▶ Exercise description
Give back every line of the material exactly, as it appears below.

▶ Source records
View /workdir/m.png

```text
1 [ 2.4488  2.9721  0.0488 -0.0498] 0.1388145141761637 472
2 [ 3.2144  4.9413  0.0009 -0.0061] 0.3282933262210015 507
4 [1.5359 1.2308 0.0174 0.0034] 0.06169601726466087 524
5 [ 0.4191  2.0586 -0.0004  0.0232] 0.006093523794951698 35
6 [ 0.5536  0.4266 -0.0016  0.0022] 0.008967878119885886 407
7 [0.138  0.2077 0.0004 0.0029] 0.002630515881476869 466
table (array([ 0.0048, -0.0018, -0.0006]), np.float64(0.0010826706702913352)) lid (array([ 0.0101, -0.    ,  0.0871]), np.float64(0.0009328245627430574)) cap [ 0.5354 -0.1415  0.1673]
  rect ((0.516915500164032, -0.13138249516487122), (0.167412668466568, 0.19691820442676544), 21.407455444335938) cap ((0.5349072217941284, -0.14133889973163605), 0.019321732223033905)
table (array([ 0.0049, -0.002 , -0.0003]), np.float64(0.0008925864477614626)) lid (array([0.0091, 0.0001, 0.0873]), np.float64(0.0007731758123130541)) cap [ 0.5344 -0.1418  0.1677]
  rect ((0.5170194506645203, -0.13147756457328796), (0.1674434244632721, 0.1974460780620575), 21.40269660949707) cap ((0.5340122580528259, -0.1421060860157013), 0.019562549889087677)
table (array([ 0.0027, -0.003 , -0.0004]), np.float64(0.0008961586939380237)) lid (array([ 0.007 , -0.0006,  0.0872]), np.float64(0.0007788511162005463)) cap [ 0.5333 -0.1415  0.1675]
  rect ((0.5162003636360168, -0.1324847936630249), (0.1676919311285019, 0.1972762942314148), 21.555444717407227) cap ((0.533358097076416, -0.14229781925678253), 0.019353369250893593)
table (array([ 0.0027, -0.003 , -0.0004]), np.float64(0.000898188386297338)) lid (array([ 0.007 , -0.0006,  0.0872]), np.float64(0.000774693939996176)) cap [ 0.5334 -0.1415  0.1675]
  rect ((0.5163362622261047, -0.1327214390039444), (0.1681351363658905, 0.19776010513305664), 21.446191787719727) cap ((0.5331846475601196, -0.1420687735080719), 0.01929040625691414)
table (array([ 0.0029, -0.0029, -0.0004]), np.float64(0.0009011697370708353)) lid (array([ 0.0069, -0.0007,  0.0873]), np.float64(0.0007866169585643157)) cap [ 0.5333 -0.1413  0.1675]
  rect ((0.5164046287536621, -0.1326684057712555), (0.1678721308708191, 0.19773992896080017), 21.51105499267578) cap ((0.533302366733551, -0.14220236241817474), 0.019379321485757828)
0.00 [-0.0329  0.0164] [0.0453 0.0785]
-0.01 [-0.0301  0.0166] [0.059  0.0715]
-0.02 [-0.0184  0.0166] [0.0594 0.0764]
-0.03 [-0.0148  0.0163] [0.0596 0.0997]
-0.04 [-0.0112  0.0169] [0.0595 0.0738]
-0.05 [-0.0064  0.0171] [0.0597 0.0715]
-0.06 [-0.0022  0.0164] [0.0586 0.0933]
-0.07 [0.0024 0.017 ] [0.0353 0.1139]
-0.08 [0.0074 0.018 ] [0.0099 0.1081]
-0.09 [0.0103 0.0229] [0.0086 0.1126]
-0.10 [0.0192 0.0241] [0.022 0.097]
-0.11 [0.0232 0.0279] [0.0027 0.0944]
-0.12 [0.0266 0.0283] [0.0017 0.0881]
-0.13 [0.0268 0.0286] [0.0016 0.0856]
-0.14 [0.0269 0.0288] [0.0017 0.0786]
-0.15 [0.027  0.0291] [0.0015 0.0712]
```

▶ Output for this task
View /workdir/m.png

```text
1 [ 2.4488  2.9721  0.0488 -0.0498] 0.1388145141761637 472
2 [ 3.2144  4.9413  0.0009 -0.0061] 0.3282933262210015 507
4 [1.5359 1.2308 0.0174 0.0034] 0.06169601726466087 524
5 [ 0.4191  2.0586 -0.0004  0.0232] 0.006093523794951698 35
6 [ 0.5536  0.4266 -0.0016  0.0022] 0.008967878119885886 407
7 [0.138  0.2077 0.0004 0.0029] 0.002630515881476869 466
table (array([ 0.0048, -0.0018, -0.0006]), np.float64(0.0010826706702913352)) lid (array([ 0.0101, -0.    ,  0.0871]), np.float64(0.0009328245627430574)) cap [ 0.5354 -0.1415  0.1673]
  rect ((0.516915500164032, -0.13138249516487122), (0.167412668466568, 0.19691820442676544), 21.407455444335938) cap ((0.5349072217941284, -0.14133889973163605), 0.019321732223033905)
table (array([ 0.0049, -0.002 , -0.0003]), np.float64(0.0008925864477614626)) lid (array([0.0091, 0.0001, 0.0873]), np.float64(0.0007731758123130541)) cap [ 0.5344 -0.1418  0.1677]
  rect ((0.5170194506645203, -0.13147756457328796), (0.1674434244632721, 0.1974460780620575), 21.40269660949707) cap ((0.5340122580528259, -0.1421060860157013), 0.019562549889087677)
table (array([ 0.0027, -0.003 , -0.0004]), np.float64(0.0008961586939380237)) lid (array([ 0.007 , -0.0006,  0.0872]), np.float64(0.0007788511162005463)) cap [ 0.5333 -0.1415  0.1675]
  rect ((0.5162003636360168, -0.1324847936630249), (0.1676919311285019, 0.1972762942314148), 21.555444717407227) cap ((0.533358097076416, -0.14229781925678253), 0.019353369250893593)
table (array([ 0.0027, -0.003 , -0.0004]), np.float64(0.000898188386297338)) lid (array([ 0.007 , -0.0006,  0.0872]), np.float64(0.000774693939996176)) cap [ 0.5334 -0.1415  0.1675]
  rect ((0.5163362622261047, -0.1327214390039444), (0.1681351363658905, 0.19776010513305664), 21.446191787719727) cap ((0.5331846475601196, -0.1420687735080719), 0.01929040625691414)
table (array([ 0.0029, -0.0029, -0.0004]), np.float64(0.0009011697370708353)) lid (array([ 0.0069, -0.0007,  0.0873]), np.float64(0.0007866169585643157)) cap [ 0.5333 -0.1413  0.1675]
  rect ((0.5164046287536621, -0.1326684057712555), (0.1678721308708191, 0.19773992896080017), 21.51105499267578) cap ((0.533302366733551, -0.14220236241817474), 0.019379321485757828)
0.00 [-0.0329  0.0164] [0.0453 0.0785]
-0.01 [-0.0301  0.0166] [0.059  0.0715]
-0.02 [-0.0184  0.0166] [0.0594 0.0764]
-0.03 [-0.0148  0.0163] [0.0596 0.0997]
-0.04 [-0.0112  0.0169] [0.0595 0.0738]
-0.05 [-0.0064  0.0171] [0.0597 0.0715]
-0.06 [-0.0022  0.0164] [0.0586 0.0933]
-0.07 [0.0024 0.017 ] [0.0353 0.1139]
-0.08 [0.0074 0.018 ] [0.0099 0.1081]
-0.09 [0.0103 0.0229] [0.0086 0.1126]
-0.10 [0.0192 0.0241] [0.022 0.097]
-0.11 [0.0232 0.0279] [0.0027 0.0944]
-0.12 [0.0266 0.0283] [0.0017 0.0881]
-0.13 [0.0268 0.0286] [0.0016 0.0856]
-0.14 [0.0269 0.0288] [0.0017 0.0786]
-0.15 [0.027  0.0291] [0.0015 0.0712]
```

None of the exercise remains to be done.